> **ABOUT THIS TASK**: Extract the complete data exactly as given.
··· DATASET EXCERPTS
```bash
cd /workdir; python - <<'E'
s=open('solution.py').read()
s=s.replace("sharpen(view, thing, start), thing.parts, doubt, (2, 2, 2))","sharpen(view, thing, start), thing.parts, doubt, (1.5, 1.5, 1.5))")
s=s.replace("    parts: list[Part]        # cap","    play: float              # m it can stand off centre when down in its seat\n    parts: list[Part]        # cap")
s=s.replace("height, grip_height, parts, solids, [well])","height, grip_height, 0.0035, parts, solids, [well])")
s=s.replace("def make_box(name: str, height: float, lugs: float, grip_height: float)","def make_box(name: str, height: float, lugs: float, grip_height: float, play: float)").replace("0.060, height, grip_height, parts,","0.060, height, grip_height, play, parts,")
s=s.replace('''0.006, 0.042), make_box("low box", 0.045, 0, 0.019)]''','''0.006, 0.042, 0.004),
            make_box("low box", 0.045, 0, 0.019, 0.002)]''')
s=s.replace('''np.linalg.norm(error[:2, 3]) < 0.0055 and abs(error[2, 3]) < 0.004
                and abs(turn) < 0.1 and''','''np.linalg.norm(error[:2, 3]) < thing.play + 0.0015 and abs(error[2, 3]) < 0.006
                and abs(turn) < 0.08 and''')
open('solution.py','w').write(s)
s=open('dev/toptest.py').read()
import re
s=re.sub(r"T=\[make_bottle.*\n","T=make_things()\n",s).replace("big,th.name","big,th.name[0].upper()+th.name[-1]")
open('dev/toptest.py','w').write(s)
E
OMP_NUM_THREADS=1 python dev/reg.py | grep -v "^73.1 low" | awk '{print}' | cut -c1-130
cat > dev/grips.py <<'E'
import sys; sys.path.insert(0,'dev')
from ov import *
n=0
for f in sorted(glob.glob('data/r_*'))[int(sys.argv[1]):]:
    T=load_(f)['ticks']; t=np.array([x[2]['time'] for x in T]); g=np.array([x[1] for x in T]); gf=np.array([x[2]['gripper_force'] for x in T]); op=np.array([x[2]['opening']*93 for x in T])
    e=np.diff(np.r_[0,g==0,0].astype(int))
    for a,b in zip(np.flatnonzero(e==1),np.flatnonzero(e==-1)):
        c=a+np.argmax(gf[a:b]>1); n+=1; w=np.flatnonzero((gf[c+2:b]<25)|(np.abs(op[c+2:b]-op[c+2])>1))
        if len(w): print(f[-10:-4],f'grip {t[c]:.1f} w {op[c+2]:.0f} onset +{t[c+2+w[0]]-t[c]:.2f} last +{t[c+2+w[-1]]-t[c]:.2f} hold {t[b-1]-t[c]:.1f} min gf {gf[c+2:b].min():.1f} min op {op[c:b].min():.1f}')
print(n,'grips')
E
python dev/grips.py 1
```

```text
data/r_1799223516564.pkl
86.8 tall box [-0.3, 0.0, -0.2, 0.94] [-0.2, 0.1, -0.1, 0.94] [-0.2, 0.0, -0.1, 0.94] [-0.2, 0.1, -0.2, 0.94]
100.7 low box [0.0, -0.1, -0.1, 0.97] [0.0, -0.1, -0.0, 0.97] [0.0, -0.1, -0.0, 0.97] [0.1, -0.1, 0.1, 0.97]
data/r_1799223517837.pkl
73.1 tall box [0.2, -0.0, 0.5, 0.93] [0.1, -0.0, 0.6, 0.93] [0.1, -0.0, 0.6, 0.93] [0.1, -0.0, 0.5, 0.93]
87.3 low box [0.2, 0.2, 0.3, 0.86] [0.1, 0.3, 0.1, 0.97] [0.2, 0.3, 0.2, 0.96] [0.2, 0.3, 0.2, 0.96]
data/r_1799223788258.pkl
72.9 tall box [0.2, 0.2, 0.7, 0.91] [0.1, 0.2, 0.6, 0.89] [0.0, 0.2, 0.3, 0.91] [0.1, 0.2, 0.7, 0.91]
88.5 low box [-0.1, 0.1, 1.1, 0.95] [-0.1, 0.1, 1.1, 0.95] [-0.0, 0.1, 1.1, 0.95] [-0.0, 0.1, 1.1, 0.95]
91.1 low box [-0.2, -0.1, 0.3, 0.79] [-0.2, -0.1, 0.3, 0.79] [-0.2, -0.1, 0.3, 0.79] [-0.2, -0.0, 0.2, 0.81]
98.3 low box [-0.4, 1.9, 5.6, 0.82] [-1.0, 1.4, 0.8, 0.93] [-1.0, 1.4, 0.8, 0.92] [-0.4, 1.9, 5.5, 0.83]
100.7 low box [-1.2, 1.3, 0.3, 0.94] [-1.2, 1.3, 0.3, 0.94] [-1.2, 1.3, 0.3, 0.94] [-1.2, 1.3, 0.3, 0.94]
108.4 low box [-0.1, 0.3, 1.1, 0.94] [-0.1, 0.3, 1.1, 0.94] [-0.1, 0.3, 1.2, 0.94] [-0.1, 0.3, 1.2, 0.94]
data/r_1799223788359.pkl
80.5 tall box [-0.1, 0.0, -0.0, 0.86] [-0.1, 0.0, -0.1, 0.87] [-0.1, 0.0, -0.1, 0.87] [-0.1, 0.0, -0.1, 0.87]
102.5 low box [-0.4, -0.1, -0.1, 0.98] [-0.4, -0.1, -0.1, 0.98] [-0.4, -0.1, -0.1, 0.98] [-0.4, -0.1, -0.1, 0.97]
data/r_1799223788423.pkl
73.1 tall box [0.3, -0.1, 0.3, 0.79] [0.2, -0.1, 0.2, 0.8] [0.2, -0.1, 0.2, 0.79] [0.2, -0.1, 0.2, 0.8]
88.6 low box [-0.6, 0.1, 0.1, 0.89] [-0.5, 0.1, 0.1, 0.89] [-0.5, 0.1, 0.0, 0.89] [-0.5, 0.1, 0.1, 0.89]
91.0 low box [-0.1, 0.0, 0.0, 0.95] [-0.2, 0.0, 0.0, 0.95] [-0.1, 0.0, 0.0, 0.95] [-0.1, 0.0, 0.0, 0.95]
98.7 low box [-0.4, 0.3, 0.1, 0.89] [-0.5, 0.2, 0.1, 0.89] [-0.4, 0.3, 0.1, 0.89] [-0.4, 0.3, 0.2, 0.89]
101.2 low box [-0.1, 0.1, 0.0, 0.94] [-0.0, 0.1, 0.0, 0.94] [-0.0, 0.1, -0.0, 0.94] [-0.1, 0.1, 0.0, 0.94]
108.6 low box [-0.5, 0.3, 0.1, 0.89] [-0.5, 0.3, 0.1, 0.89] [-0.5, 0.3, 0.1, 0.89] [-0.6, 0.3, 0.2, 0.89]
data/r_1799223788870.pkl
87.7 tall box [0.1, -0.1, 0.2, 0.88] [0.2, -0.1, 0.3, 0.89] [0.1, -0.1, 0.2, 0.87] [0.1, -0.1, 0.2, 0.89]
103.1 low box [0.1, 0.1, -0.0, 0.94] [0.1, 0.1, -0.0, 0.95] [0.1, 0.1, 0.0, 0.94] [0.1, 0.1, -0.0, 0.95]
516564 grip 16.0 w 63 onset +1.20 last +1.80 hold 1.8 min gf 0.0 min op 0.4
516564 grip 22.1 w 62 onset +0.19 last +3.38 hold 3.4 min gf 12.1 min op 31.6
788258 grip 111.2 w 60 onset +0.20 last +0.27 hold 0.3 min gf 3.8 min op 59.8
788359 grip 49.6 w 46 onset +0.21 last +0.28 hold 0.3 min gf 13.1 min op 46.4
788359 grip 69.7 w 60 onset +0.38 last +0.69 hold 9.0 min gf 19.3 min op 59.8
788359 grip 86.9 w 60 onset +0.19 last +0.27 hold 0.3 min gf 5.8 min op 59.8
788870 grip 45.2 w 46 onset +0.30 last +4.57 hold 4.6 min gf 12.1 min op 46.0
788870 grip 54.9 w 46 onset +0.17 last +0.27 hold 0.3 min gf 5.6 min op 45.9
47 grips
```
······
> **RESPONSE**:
```bash
cd /workdir; python - <<'E'
s=open('solution.py').read()
s=s.replace("sharpen(view, thing, start), thing.parts, doubt, (2, 2, 2))","sharpen(view, thing, start), thing.parts, doubt, (1.5, 1.5, 1.5))")
s=s.replace("    parts: list[Part]        # cap","    play: float              # m it can stand off centre when down in its seat\n    parts: list[Part]        # cap")
s=s.replace("height, grip_height, parts, solids, [well])","height, grip_height, 0.0035, parts, solids, [well])")
s=s.replace("def make_box(name: str, height: float, lugs: float, grip_height: float)","def make_box(name: str, height: float, lugs: float, grip_height: float, play: float)").replace("0.060, height, grip_height, parts,","0.060, height, grip_height, play, parts,")
s=s.replace('''0.006, 0.042), make_box("low box", 0.045, 0, 0.019)]''','''0.006, 0.042, 0.004),
            make_box("low box", 0.045, 0, 0.019, 0.002)]''')
s=s.replace('''np.linalg.norm(error[:2, 3]) < 0.0055 and abs(error[2, 3]) < 0.004
                and abs(turn) < 0.1 and''','''np.linalg.norm(error[:2, 3]) < thing.play + 0.0015 and abs(error[2, 3]) < 0.006
                and abs(turn) < 0.08 and''')
open('solution.py','w').write(s)
s=open('dev/toptest.py').read()
import re
s=re.sub(r"T=\[make_bottle.*\n","T=make_things()\n",s).replace("big,th.name","big,th.name[0].upper()+th.name[-1]")
open('dev/toptest.py','w').write(s)
E
OMP_NUM_THREADS=1 python dev/reg.py | grep -v "^73.1 low" | awk '{print}' | cut -c1-130
cat > dev/grips.py <<'E'
import sys; sys.path.insert(0,'dev')
from ov import *
n=0
for f in sorted(glob.glob('data/r_*'))[int(sys.argv[1]):]:
    T=load_(f)['ticks']; t=np.array([x[2]['time'] for x in T]); g=np.array([x[1] for x in T]); gf=np.array([x[2]['gripper_force'] for x in T]); op=np.array([x[2]['opening']*93 for x in T])
    e=np.diff(np.r_[0,g==0,0].astype(int))
    for a,b in zip(np.flatnonzero(e==1),np.flatnonzero(e==-1)):
        c=a+np.argmax(gf[a:b]>1); n+=1; w=np.flatnonzero((gf[c+2:b]<25)|(np.abs(op[c+2:b]-op[c+2])>1))
        if len(w): print(f[-10:-4],f'grip {t[c]:.1f} w {op[c+2]:.0f} onset +{t[c+2+w[0]]-t[c]:.2f} last +{t[c+2+w[-1]]-t[c]:.2f} hold {t[b-1]-t[c]:.1f} min gf {gf[c+2:b].min():.1f} min op {op[c:b].min():.1f}')
print(n,'grips')
E
python dev/grips.py 1
```

```text
data/r_1799223516564.pkl
86.8 tall box [-0.3, 0.0, -0.2, 0.94] [-0.2, 0.1, -0.1, 0.94] [-0.2, 0.0, -0.1, 0.94] [-0.2, 0.1, -0.2, 0.94]
100.7 low box [0.0, -0.1, -0.1, 0.97] [0.0, -0.1, -0.0, 0.97] [0.0, -0.1, -0.0, 0.97] [0.1, -0.1, 0.1, 0.97]
data/r_1799223517837.pkl
73.1 tall box [0.2, -0.0, 0.5, 0.93] [0.1, -0.0, 0.6, 0.93] [0.1, -0.0, 0.6, 0.93] [0.1, -0.0, 0.5, 0.93]
87.3 low box [0.2, 0.2, 0.3, 0.86] [0.1, 0.3, 0.1, 0.97] [0.2, 0.3, 0.2, 0.96] [0.2, 0.3, 0.2, 0.96]
data/r_1799223788258.pkl
72.9 tall box [0.2, 0.2, 0.7, 0.91] [0.1, 0.2, 0.6, 0.89] [0.0, 0.2, 0.3, 0.91] [0.1, 0.2, 0.7, 0.91]
88.5 low box [-0.1, 0.1, 1.1, 0.95] [-0.1, 0.1, 1.1, 0.95] [-0.0, 0.1, 1.1, 0.95] [-0.0, 0.1, 1.1, 0.95]
91.1 low box [-0.2, -0.1, 0.3, 0.79] [-0.2, -0.1, 0.3, 0.79] [-0.2, -0.1, 0.3, 0.79] [-0.2, -0.0, 0.2, 0.81]
98.3 low box [-0.4, 1.9, 5.6, 0.82] [-1.0, 1.4, 0.8, 0.93] [-1.0, 1.4, 0.8, 0.92] [-0.4, 1.9, 5.5, 0.83]
100.7 low box [-1.2, 1.3, 0.3, 0.94] [-1.2, 1.3, 0.3, 0.94] [-1.2, 1.3, 0.3, 0.94] [-1.2, 1.3, 0.3, 0.94]
108.4 low box [-0.1, 0.3, 1.1, 0.94] [-0.1, 0.3, 1.1, 0.94] [-0.1, 0.3, 1.2, 0.94] [-0.1, 0.3, 1.2, 0.94]
data/r_1799223788359.pkl
80.5 tall box [-0.1, 0.0, -0.0, 0.86] [-0.1, 0.0, -0.1, 0.87] [-0.1, 0.0, -0.1, 0.87] [-0.1, 0.0, -0.1, 0.87]
102.5 low box [-0.4, -0.1, -0.1, 0.98] [-0.4, -0.1, -0.1, 0.98] [-0.4, -0.1, -0.1, 0.98] [-0.4, -0.1, -0.1, 0.97]
data/r_1799223788423.pkl
73.1 tall box [0.3, -0.1, 0.3, 0.79] [0.2, -0.1, 0.2, 0.8] [0.2, -0.1, 0.2, 0.79] [0.2, -0.1, 0.2, 0.8]
88.6 low box [-0.6, 0.1, 0.1, 0.89] [-0.5, 0.1, 0.1, 0.89] [-0.5, 0.1, 0.0, 0.89] [-0.5, 0.1, 0.1, 0.89]
91.0 low box [-0.1, 0.0, 0.0, 0.95] [-0.2, 0.0, 0.0, 0.95] [-0.1, 0.0, 0.0, 0.95] [-0.1, 0.0, 0.0, 0.95]
98.7 low box [-0.4, 0.3, 0.1, 0.89] [-0.5, 0.2, 0.1, 0.89] [-0.4, 0.3, 0.1, 0.89] [-0.4, 0.3, 0.2, 0.89]
101.2 low box [-0.1, 0.1, 0.0, 0.94] [-0.0, 0.1, 0.0, 0.94] [-0.0, 0.1, -0.0, 0.94] [-0.1, 0.1, 0.0, 0.94]
108.6 low box [-0.5, 0.3, 0.1, 0.89] [-0.5, 0.3, 0.1, 0.89] [-0.5, 0.3, 0.1, 0.89] [-0.6, 0.3, 0.2, 0.89]
data/r_1799223788870.pkl
87.7 tall box [0.1, -0.1, 0.2, 0.88] [0.2, -0.1, 0.3, 0.89] [0.1, -0.1, 0.2, 0.87] [0.1, -0.1, 0.2, 0.89]
103.1 low box [0.1, 0.1, -0.0, 0.94] [0.1, 0.1, -0.0, 0.95] [0.1, 0.1, 0.0, 0.94] [0.1, 0.1, -0.0, 0.95]
516564 grip 16.0 w 63 onset +1.20 last +1.80 hold 1.8 min gf 0.0 min op 0.4
516564 grip 22.1 w 62 onset +0.19 last +3.38 hold 3.4 min gf 12.1 min op 31.6
788258 grip 111.2 w 60 onset +0.20 last +0.27 hold 0.3 min gf 3.8 min op 59.8
788359 grip 49.6 w 46 onset +0.21 last +0.28 hold 0.3 min gf 13.1 min op 46.4
788359 grip 69.7 w 60 onset +0.38 last +0.69 hold 9.0 min gf 19.3 min op 59.8
788359 grip 86.9 w 60 onset +0.19 last +0.27 hold 0.3 min gf 5.8 min op 59.8
788870 grip 45.2 w 46 onset +0.30 last +4.57 hold 4.6 min gf 12.1 min op 46.0
788870 grip 54.9 w 46 onset +0.17 last +0.27 hold 0.3 min gf 5.6 min op 45.9
47 grips
```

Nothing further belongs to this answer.